La relación de la Unión Europea con Alexis Tsipras ha quedado destruida por la desconfianza. Los acreedores insisten en que será imposible seguir negociando con él

05 jul 2015 . Actualizado a las 10:14 h.

El referendo de hoy es el último de los innumerables lances en forma de desafíos, acusaciones y zancadillas que han irrigado cinco largos meses de tortuosas negociaciones entre Atenas y sus acreedores internacionales para cerrar un programa de rescate que expiró el 30 de junio sin la posibilidad de desembolsar ni un solo euro. Puede ser también el episodio que ponga fin al Gobierno de Syriza si el sí se impone y Tsipras decide abandonar el barco.  
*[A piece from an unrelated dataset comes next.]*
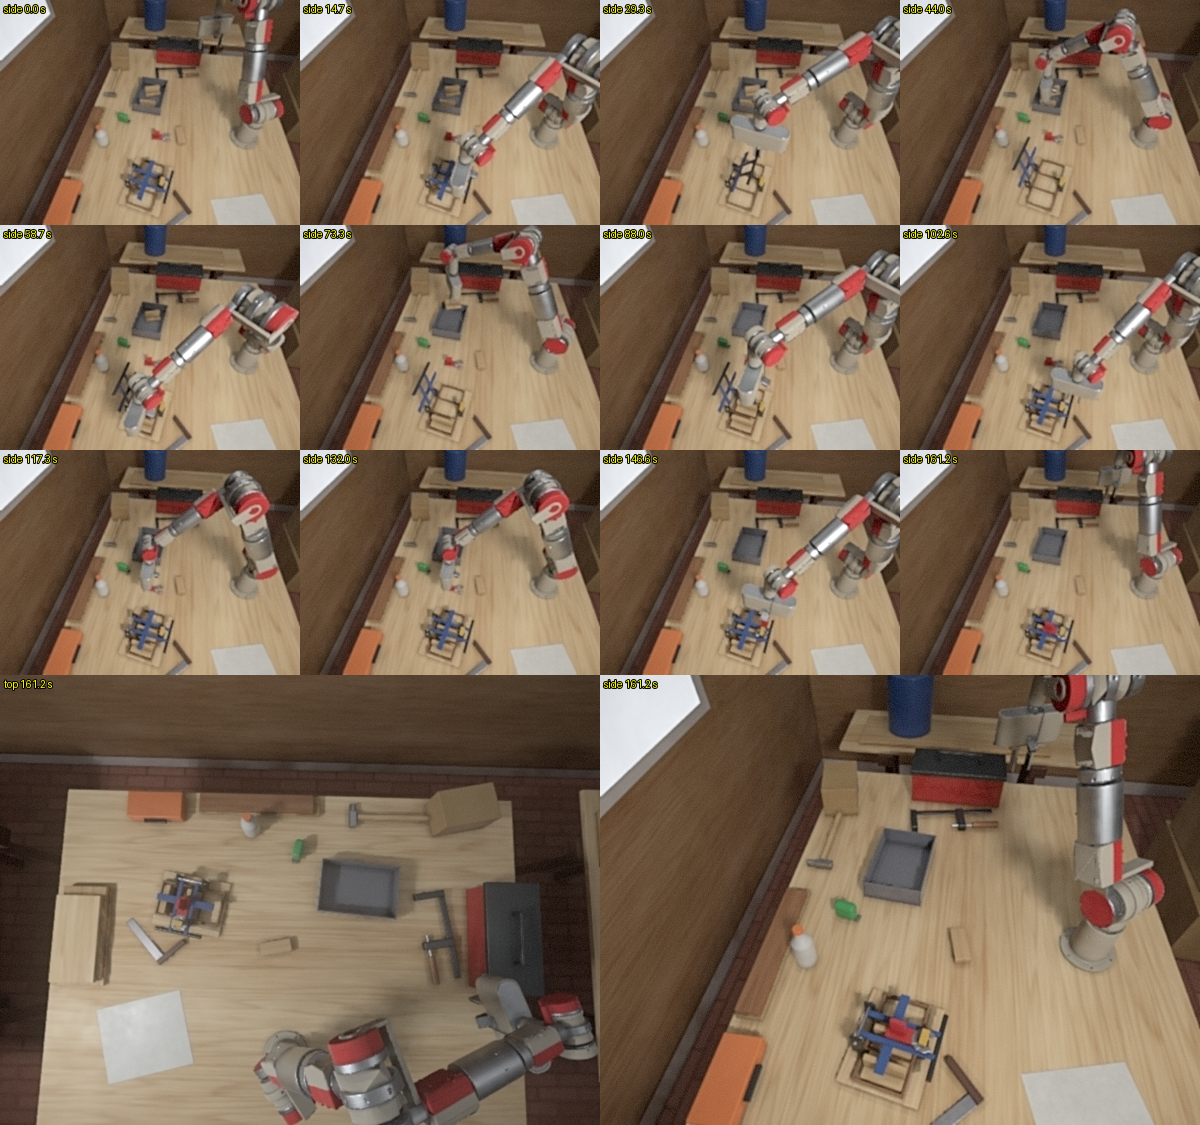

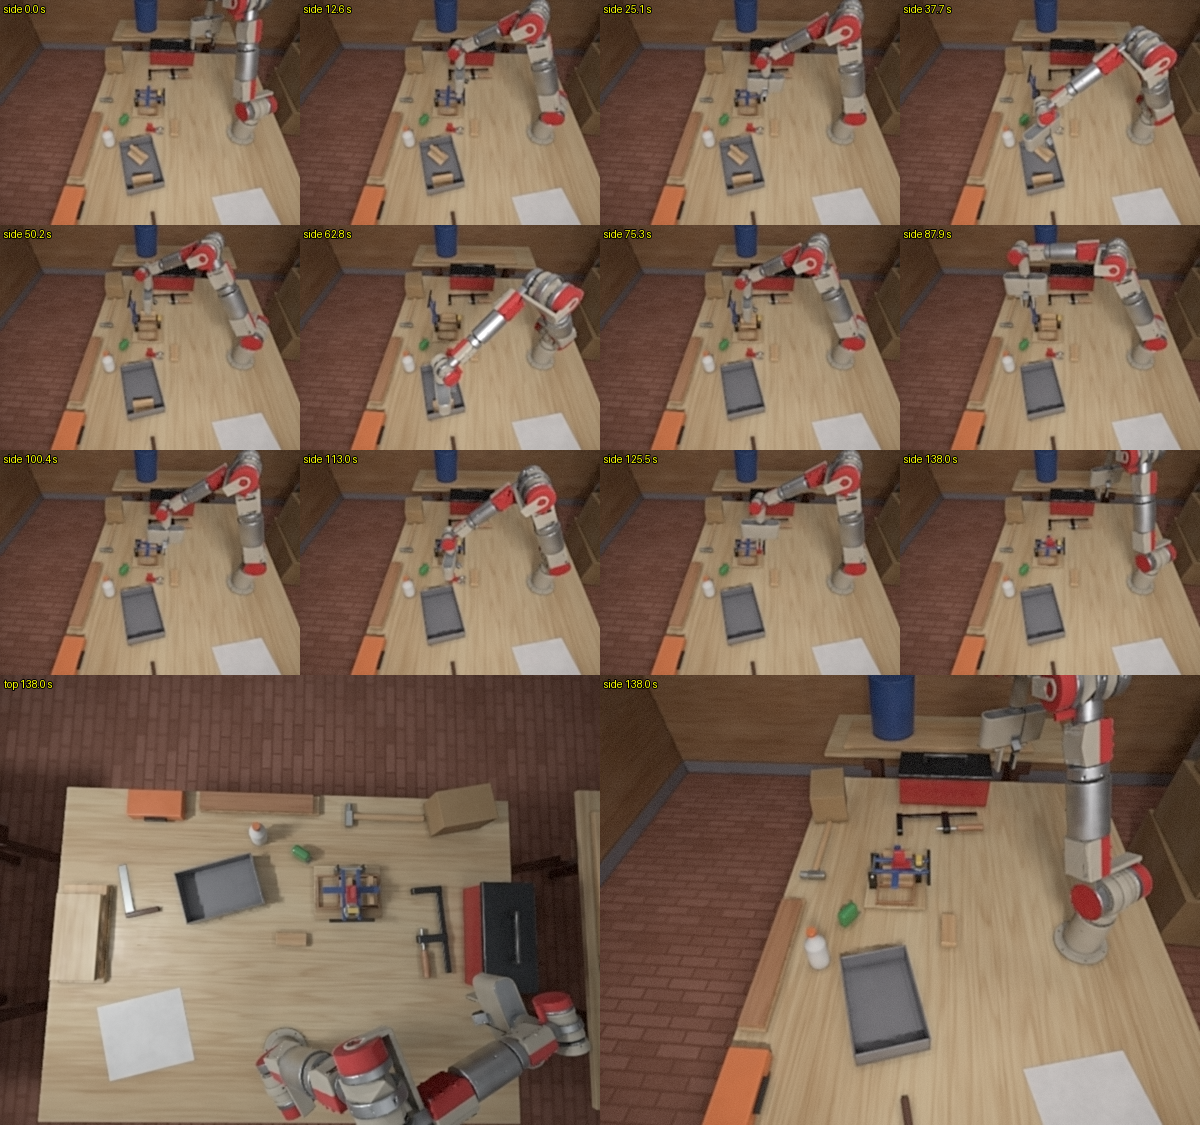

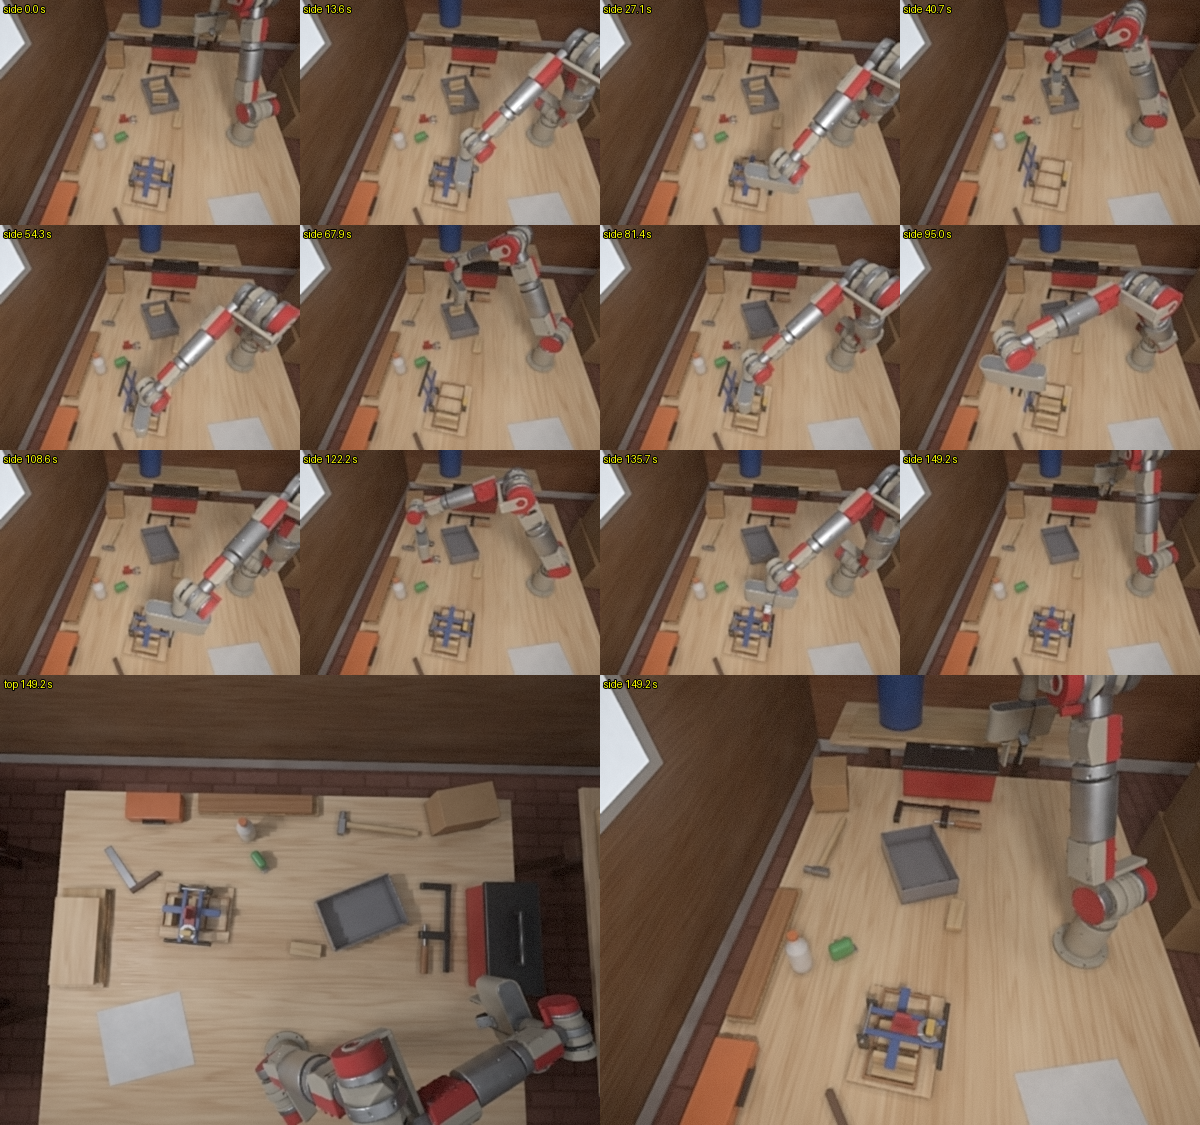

La guerra abierta entre el primer ministro griego y su equipo negociador con el Eurogrupo y  la troika dio el escopetazo de salida cuando Tsipras aseguró, nada más alcanzar el poder, que «Grecia no reconoce a la troika como interlocutor válido». Fue la primera bala que lanzó contra su socio más incómodo, el FMI, al que siempre ha querido fuera de cualquier acuerdo. El organismo exigió duros recortes en pensiones y prestaciones sociales, sacrosantas para Tsipras ya que son condición sine que non para cumplir su promesa de poner fin a las políticas de austeridad. Tras muchos tiras y aflojas, el 20 de febrero se llegó a un acuerdo para prorrogar el programa de rescate por cuatro meses a cambio de un paquete de reformas que ha sembrado la discordia desde entonces.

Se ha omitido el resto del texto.